Что происходило с мичманом Коваленко, он не понимал, как и Полина не понимала, что происходило с ней, – оба они словно бы пребывали в ином, совершенно ином, может быть, даже неземном измерении, – в отличие от остальных. И оси ординат у них были совершенно иные.
А происходила ведь штука совершенно простая, которую и объяснять не надо было…
Когда очистили от гитлеровцев Крым, большую группу кронштадтцев перебросили в Севастополь – надо было срочно восстанавливать Черноморский флот.
Война еще не кончилась, на западе шли сильные бои, но мичмана на передовую больше не отправляли, он нужен был на севастопольской морской базе.
Пребывание в Севастополе у мичмана Коваленко началось со счастливого события: Полина Егорова согласилась выйти за него замуж.

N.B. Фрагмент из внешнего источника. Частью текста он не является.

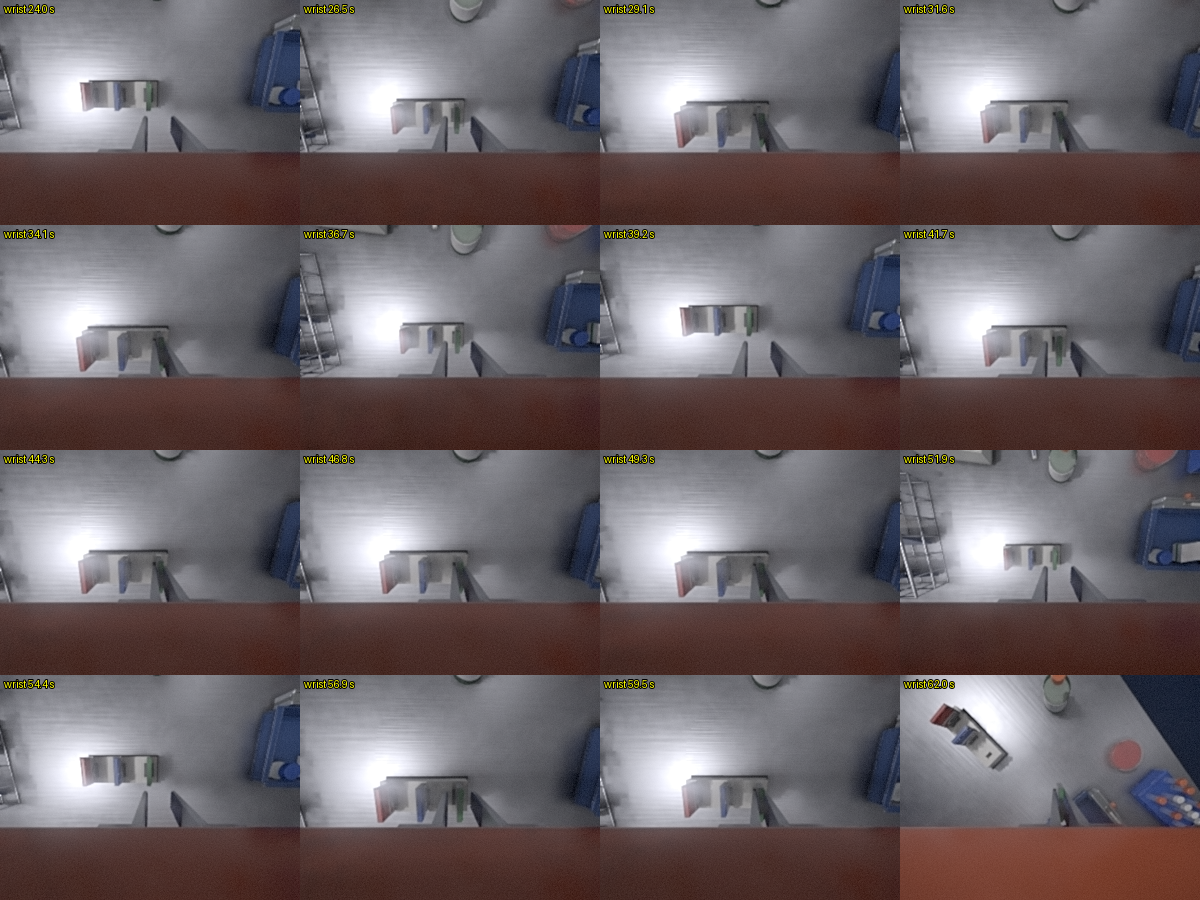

На свадьбу Коваленко достал полную кружку медицинского спирта – эту алюминиевую емкость с примятостями на боках, повязанную поверху куском старой тельняшки, чтобы драгоценная жидкость не расплескалась, он так в руках и принес домой, в землянку, которую выделили им с Полиной… Севастополь был разбит, целых домов почти не осталось, поэтому кронштадтцы жили в землянках. И неплохо, между прочим, себя чувствовали.

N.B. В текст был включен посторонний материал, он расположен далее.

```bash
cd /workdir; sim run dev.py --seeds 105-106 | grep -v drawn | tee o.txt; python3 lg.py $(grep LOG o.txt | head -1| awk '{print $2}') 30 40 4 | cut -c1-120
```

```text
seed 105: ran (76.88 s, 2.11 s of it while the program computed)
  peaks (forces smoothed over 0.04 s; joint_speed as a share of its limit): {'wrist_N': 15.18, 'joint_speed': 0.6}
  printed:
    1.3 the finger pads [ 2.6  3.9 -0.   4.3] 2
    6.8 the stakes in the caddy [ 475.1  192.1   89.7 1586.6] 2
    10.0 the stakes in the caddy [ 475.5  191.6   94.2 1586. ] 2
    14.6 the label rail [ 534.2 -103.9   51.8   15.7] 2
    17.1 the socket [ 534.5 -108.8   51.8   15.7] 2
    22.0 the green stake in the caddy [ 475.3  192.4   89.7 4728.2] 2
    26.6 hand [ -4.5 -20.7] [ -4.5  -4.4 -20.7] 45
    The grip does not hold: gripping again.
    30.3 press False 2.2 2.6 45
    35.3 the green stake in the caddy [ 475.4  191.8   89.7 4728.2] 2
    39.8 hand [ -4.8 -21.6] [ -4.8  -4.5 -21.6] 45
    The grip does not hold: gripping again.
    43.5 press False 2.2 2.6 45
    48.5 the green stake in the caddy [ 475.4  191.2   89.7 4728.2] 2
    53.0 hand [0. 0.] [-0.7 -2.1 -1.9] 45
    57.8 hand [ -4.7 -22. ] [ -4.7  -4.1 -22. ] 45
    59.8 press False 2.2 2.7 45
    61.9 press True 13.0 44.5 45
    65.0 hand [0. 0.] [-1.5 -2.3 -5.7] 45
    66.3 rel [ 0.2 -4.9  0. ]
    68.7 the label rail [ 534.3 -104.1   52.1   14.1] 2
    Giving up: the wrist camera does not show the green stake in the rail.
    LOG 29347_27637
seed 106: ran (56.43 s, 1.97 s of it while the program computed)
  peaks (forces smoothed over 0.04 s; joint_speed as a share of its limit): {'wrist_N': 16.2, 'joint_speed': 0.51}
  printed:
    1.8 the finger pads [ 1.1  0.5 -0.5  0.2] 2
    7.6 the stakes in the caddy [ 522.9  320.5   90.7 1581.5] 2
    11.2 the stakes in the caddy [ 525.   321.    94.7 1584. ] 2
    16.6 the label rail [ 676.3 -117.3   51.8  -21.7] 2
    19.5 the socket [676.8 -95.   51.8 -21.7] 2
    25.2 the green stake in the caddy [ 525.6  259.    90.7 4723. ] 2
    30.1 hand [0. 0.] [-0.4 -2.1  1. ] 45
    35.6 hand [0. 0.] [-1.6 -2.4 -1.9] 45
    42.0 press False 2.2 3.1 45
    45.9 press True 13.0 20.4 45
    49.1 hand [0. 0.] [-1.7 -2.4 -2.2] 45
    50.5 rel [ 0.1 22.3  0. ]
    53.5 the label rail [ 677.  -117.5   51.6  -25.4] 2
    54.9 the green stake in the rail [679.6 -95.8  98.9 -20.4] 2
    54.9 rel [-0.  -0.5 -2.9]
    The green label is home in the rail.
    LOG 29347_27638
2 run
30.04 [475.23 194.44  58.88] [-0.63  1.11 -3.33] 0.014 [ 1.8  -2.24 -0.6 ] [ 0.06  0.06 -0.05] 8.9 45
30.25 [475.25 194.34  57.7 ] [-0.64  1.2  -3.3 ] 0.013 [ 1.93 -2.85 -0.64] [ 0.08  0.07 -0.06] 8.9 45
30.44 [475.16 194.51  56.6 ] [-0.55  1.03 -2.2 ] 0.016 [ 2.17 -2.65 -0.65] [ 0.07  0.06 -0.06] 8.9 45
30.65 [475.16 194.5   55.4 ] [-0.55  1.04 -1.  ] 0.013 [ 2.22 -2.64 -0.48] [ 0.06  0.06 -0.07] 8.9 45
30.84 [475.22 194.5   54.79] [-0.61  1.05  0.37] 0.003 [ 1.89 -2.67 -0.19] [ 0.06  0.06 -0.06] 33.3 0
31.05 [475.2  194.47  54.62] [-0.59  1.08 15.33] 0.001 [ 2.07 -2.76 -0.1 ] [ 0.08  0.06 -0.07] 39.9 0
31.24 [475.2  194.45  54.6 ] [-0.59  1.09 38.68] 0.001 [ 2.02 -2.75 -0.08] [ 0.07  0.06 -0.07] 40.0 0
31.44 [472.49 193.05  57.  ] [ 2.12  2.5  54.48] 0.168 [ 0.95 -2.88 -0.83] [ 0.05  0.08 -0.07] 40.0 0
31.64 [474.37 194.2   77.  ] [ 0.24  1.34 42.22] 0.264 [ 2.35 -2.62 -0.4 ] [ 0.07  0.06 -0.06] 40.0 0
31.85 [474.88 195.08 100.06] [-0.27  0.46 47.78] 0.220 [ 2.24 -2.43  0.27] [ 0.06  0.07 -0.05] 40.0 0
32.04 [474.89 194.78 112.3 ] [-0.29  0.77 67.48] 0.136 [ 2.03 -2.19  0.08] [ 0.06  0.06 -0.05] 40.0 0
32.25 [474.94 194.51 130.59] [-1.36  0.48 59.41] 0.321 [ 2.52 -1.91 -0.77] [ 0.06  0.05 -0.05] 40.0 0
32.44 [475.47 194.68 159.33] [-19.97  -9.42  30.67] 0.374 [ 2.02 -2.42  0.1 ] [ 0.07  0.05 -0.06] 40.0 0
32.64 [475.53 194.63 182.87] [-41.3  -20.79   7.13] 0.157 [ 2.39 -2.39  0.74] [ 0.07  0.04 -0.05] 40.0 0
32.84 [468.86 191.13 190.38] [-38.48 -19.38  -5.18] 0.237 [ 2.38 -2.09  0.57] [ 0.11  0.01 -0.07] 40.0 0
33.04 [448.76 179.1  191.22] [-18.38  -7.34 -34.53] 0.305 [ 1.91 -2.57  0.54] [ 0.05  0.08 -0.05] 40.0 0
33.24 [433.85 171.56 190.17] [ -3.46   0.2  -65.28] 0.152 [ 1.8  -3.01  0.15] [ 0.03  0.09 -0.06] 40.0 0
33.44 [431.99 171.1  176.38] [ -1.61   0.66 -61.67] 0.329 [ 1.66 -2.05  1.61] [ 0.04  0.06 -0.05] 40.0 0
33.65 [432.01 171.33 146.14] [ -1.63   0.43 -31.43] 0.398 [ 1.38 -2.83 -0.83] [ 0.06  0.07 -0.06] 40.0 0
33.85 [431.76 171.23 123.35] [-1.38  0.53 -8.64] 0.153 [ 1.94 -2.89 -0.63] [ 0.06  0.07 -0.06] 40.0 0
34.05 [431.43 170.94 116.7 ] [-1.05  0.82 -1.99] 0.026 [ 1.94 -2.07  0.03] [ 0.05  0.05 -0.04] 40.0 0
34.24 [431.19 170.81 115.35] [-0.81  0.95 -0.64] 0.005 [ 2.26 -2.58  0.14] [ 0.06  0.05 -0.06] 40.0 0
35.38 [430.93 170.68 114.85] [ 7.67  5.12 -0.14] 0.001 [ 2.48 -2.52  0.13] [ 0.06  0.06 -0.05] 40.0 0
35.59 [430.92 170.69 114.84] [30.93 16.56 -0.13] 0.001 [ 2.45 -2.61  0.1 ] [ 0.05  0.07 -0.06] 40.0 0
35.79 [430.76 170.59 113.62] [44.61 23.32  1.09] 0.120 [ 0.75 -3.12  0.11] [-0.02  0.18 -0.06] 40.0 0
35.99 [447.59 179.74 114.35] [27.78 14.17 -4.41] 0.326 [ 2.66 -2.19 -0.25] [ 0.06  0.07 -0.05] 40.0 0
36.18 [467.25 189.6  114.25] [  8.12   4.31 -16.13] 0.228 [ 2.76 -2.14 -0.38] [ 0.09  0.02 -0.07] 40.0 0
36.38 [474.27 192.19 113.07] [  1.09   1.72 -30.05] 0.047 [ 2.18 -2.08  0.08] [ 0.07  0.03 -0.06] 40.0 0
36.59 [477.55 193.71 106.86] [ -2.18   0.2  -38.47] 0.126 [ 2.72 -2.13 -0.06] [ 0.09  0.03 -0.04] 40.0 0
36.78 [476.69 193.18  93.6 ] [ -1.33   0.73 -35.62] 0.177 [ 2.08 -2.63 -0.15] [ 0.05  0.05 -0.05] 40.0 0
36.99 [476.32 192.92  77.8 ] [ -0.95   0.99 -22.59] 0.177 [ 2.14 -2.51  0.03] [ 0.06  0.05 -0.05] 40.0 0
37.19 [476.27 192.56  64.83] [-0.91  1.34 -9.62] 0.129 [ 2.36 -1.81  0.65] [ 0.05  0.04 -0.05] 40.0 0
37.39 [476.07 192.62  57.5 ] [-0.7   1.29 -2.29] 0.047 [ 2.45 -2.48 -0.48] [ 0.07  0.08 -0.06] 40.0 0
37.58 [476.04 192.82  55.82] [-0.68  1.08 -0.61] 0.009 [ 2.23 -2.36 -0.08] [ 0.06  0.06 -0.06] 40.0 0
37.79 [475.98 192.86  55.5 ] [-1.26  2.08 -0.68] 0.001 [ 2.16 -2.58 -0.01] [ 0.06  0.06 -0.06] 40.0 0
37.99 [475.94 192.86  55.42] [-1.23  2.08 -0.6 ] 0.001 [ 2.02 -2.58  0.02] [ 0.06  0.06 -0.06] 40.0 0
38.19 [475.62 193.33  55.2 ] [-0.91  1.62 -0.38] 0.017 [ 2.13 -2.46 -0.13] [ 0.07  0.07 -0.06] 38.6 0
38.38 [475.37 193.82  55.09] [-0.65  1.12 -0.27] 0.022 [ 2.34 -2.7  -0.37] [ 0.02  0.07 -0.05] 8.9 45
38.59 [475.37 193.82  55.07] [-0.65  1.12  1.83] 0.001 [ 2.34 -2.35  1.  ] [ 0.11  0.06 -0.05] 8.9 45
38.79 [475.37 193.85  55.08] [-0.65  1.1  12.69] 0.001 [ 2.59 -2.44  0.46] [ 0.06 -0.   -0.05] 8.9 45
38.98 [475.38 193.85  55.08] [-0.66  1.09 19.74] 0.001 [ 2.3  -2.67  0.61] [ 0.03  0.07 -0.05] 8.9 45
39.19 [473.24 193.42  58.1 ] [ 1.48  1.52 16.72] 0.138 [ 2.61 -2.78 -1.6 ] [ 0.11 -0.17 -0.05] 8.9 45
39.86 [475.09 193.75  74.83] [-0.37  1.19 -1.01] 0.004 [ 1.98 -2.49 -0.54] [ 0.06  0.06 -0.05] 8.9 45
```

В городке кронштадтцев имелось, скажем так, два района, – хотя полтора десятка землянок трудно было назвать районом, – район семейных пар и район холостяков.
Плюс палаточная улица, на которой жила береговая обслуга. Плавсостав находился на кораблях…
В землянке у Коваленко по вечерам жарко потрескивала, изгоняя сырость, трофейная печка, очень похожая на нашу буржуйку, только более тщательно сработанная, – на полу лежала сухая трава, поэтому в помещении вкусно пахло сеном и вообще сеновалом. Полина обладала даром любое, даже самое неуютное, глухое место превращать в теплый уютный уголок.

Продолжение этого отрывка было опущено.